Tuesday, September 8, 2009
September Theme
The goal is to get a job. No matter what delusions you may have had when you entered graduate school, upon your exit you are face with the fact that your age:income ratio is not anywhere near most of your friends and it becomes apparent that you need a job. What kind of job? Where that job will be (I’m still hoping for the Caribbean)? What will it pay?? Those are topics for future conversations. What I’d like to begin now is a collec-tion of job hunting resources. If you know of a website where PhDs might want to look for jobs, post it in the comments. Do you know a company that is hiring? Is there a page that helps neuroscientists find jobs overseas? Do you have some general advice about the process? Let us know!

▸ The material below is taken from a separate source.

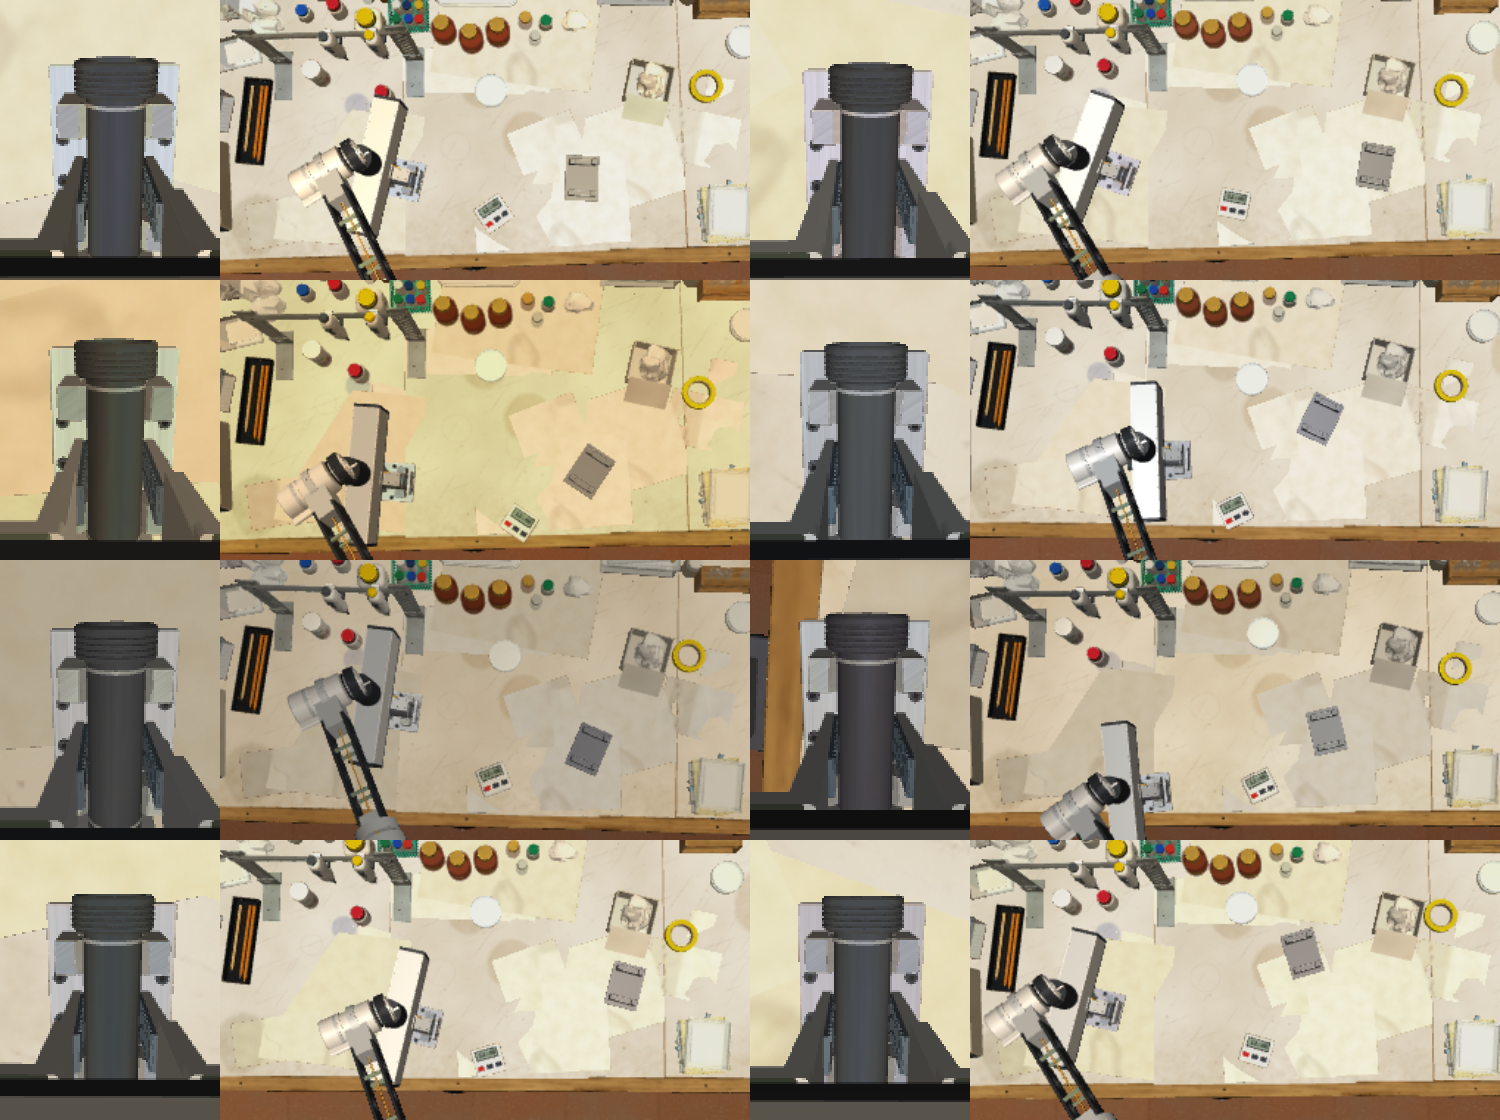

Think of this as a brain dump. Any ideas are welcome. Over time we’ll sort through them and filter it down to the most useful, but for now just comment away.
Monday, July 6, 2009
July Theme
Once you’ve made it as an academic researcher, you tend to have a pretty long title; Barnett Rosenberg Professor of Neuroscience at Michigan State University, Professor and Director of the Autism Research Centre at the University of Cambridge are just two examples. So what is your title eventually going to be? Go ahead and send your answer to Molly as an entry since these will be relatively short.
July Theme - Entry 1
Endless Supply of Money Endowed, Official Barbeque Pit Master, Captain of Awesomness and Director of the Amygdala, Autism, Astrocytes and Anything Else He Wants to Study Center at the University of the Bahamas
-RTJ
Wednesday, June 17, 2009
MSU Neuroscience on Facebook!
Wednesday, June 3, 2009
June Theme
June Theme - Entry 1
I guess architecture and some other fields might provide a similar combination of the logical/rational and the creative/artistic, but I imagine that much of the science in architecture is left up to engineers rather than the building designer. Maybe I’m wrong about that.
Anyway, I’d figure out some way to get a PhD in cooking. Then I’d ask Alton Brown to sign my diploma.
Tuesday, May 26, 2009
May Theme
However, failing experiments is something many scientists will encounter during their career. Failed attempts at obtaining funding and failed attempts at obtaining a tenured position are also rather common. How do scientists (you) deal with failure?
May Theme - Post 1
I don’t have many memories of being surrounded by cooing adults telling me every turd I produce was gold, so I’m not quite sure where this indomitable idea that my eventual success is inevitable came from. It seems almost genetic at times, something I inherited from my mother... a will to go on, no matter what happens. Despite this will, which has served me well, I still fear failure. It still hurts even though it has yet to be a death knell for my career.
I guess I figure that at each new level in life, the stakes get bigger, the task more challenging and at some point my stubbornness will cave and I’ll just say, “Screw it! It’s not worth it!” How do I know if that breaking point exists? How do I know when it will come?
Friday, March 6, 2009
March Theme - Post 1
It is interesting that I am writing this blog so soon after Richard Dawkins visited campus. This topic is actually something that I have thought about for a long time. Anybody who has taken a general biology course has heard the quote: “Nothing in biology makes sense except in the light of evolution.” (Theodosius Dobzhansky – evolutionary geneticist). This statement remains controversial to this day ‘in light’ of the fact that we live in a largely religious world. The clash of creationism and evolution is something that I personally had an internal struggle with in my life. Being brought up in a Christian home I was taught that God created the ‘heavens and earth’ and formed them in the state they currently reside. In class I was taught that the current state of things was the product of billions of years of successive cause and effect. There are those that try to meet in the middle ground with the idea of Intelligent Design. However, in my life I have found that route ultimately unsatisfying. Why did God allow so much redundancy and some much ‘slop’ in biological processes and proteins if he was ‘directing’ the evolution of such? On the other hand, is it truly possible that evolution could have ‘selected’ for the thousands and thousands of protein interactions and a created such a complex system as the human psyche? These questions still remain, but ultimately I find myself choosing either one side or the other (sometimes depending on the day). The internal struggle continues…….
-Tyrell S.
March Theme
Life naturally lends itself to struggle. In many ways that is what has created us. It is easy to identify the external struggles of the life and times around us. However, we as humans are in a somewhat unique position to discuss an unusual struggle…..the one within.